By Annalee Newitz
A BUNCH of Belgian neuroscientists finally figured out a way to turn spring break into an article for the Proceedings of the National Academy of Sciences. They report on what happens to the human brain after playing a lot of Duke Nukem and experiencing total sleep deprivation.
Although the study is actually about how the brain stores spatial memories (in which "spatial memories" refers to how well subjects remember virtual towns from the Duke Nukem game), it is in fact a very tidy way to make a science experiment out of everyday life.
If the scientists conducting the study aren't themselves in the habit of staying up all night playing video games, they almost certainly have friends, colleagues or children who are. Being neuroscience geeks, their first response when confronted with video-game obsession isn't, "Dude, what level are you on?" but rather, "Dude, what's it doing to your brain to stay up all night shooting invaders from another world?"

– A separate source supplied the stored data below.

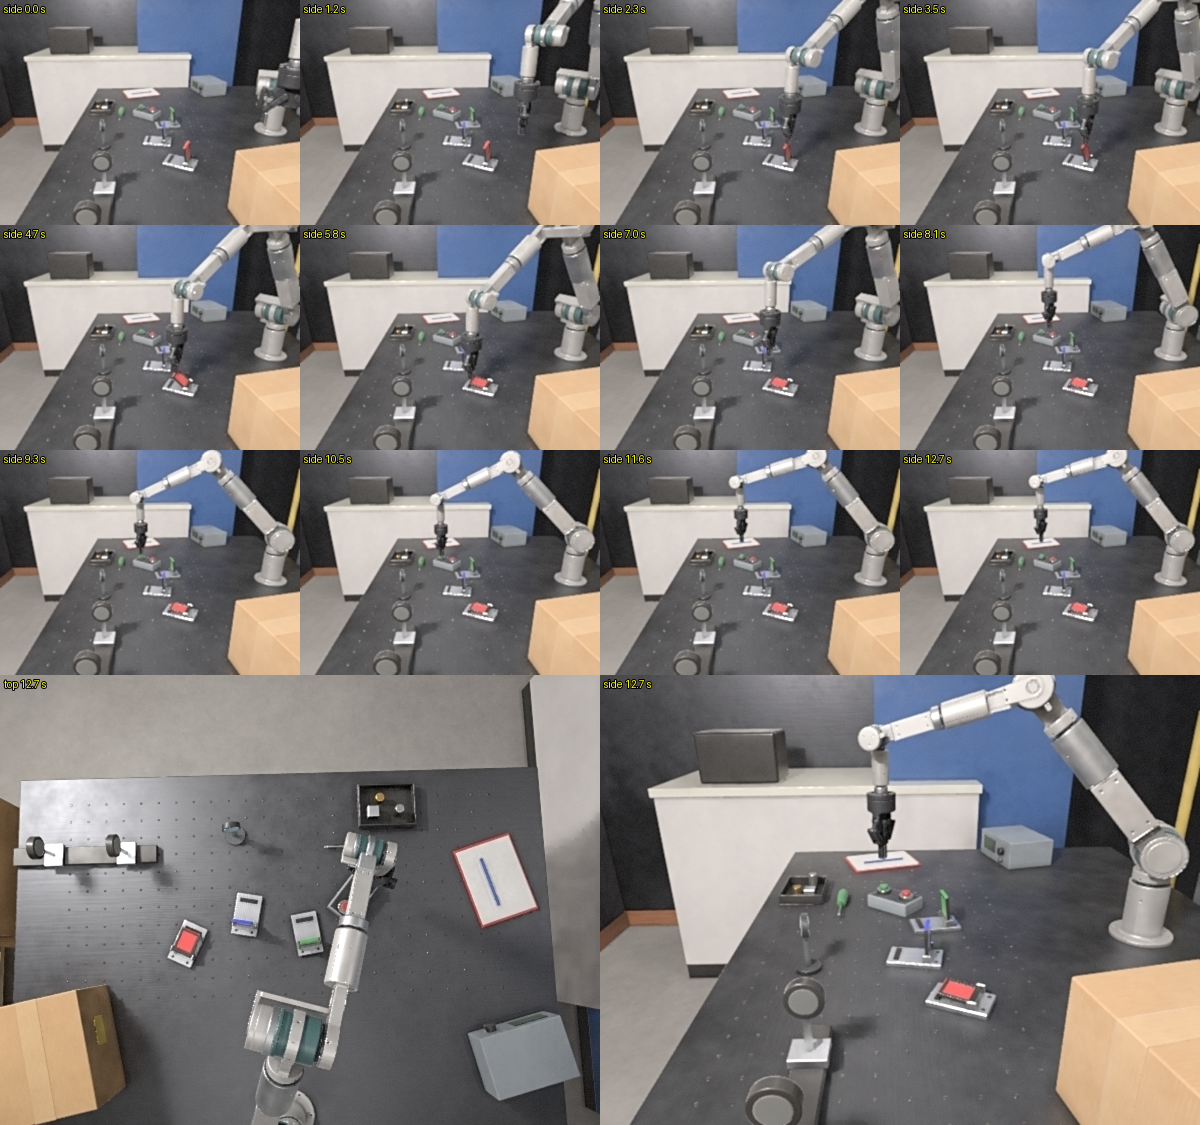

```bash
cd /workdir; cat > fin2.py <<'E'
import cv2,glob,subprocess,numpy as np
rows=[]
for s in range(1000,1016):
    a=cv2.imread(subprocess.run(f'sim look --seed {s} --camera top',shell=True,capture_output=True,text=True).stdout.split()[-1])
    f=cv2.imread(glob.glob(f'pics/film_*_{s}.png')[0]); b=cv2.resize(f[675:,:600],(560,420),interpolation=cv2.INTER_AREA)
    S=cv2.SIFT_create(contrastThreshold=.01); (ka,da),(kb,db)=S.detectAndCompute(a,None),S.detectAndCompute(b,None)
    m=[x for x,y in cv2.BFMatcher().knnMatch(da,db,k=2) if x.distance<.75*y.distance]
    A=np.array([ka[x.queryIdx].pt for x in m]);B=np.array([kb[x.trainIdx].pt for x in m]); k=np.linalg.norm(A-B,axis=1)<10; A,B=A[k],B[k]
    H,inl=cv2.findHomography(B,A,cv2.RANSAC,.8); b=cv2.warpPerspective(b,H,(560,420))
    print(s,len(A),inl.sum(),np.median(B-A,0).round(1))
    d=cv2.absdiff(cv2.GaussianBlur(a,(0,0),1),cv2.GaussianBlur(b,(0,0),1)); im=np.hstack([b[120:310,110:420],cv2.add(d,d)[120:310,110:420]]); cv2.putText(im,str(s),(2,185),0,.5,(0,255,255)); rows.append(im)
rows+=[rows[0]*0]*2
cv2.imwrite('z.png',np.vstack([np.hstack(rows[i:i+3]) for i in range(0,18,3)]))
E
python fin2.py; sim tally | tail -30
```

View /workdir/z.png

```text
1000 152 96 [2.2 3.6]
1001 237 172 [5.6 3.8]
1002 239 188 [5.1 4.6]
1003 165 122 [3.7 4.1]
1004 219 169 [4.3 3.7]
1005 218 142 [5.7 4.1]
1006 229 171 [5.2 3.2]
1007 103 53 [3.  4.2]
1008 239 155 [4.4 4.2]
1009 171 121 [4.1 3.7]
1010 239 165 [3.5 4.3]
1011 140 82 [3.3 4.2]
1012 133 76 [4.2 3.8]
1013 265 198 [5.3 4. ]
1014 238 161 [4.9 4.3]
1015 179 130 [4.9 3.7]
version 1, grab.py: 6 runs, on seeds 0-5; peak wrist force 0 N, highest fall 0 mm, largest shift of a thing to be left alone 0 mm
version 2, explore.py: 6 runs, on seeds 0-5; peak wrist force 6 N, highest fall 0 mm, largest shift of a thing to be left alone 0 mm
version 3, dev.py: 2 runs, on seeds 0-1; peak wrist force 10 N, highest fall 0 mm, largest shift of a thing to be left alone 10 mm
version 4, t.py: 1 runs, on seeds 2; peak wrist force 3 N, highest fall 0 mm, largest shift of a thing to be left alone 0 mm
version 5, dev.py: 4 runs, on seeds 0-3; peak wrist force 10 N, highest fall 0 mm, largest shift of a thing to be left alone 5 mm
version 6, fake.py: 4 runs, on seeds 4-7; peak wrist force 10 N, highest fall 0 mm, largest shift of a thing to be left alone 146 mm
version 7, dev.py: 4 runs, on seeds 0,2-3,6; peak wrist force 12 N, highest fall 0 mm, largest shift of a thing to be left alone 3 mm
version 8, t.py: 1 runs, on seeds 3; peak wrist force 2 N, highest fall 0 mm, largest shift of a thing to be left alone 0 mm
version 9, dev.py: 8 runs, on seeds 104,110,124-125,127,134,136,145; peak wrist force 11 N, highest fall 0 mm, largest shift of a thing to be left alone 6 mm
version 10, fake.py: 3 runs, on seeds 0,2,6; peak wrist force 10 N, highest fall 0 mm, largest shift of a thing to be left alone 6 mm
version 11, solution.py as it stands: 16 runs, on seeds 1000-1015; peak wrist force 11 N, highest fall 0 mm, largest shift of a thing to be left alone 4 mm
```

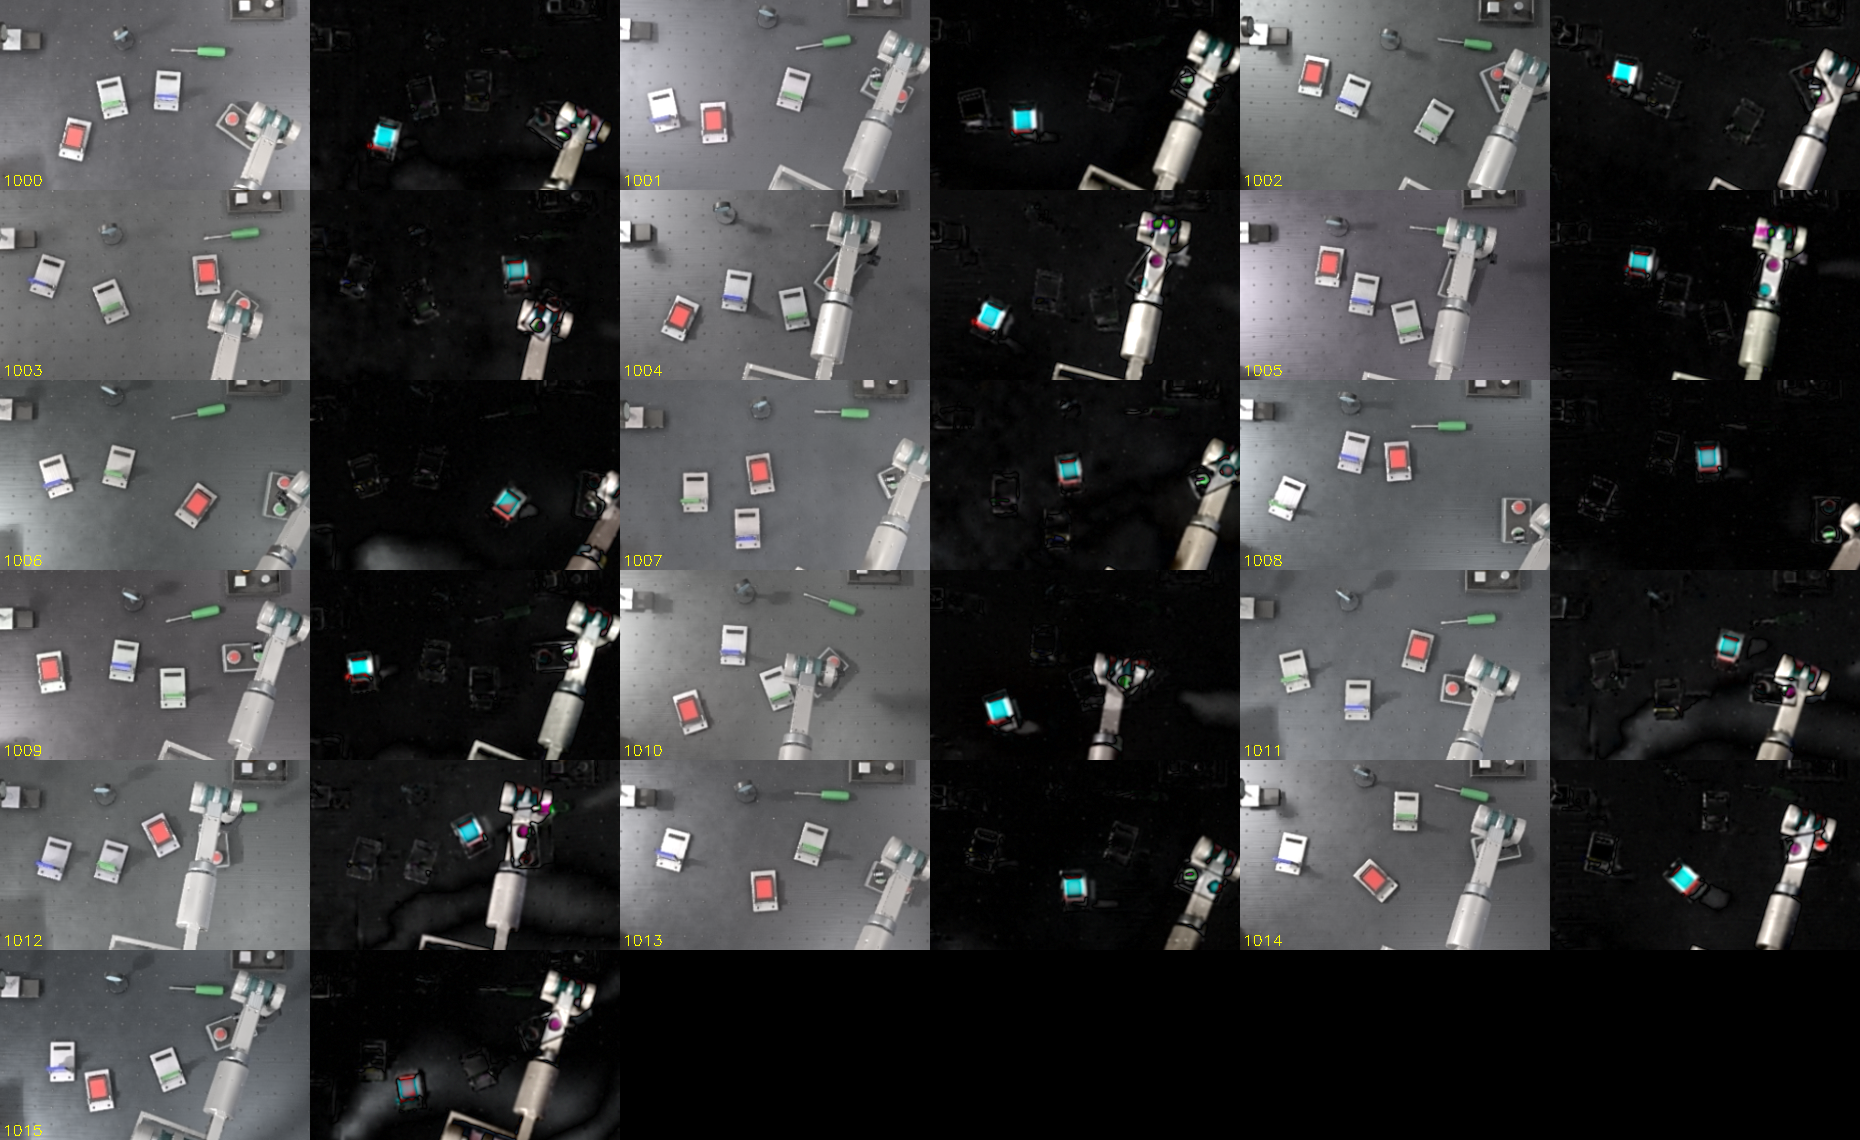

Now they have their answer. If you stay up all night killing aliens and go to work or school the next day, you won't remember the layout of the game you played very well. It turns out that sleeping allows the brain to reorganize our spatial memories, moving them from the short-term-memory zone of the hippocampus to the long-term-memory zone of the striatum, an area of the brain also associated with body movement.
The researchers learned this after telling 24 test subjects to play Duke Nukem. One group was given a regular night's sleep afterward. The other got no sleep at all. Both groups subsequently got two nights of sleep and were then tested for spatial recall. The sleep-deprived gamers remembered the layout of the game far less clearly than the sleepers, largely because they weren't aided by long-term striatal memories.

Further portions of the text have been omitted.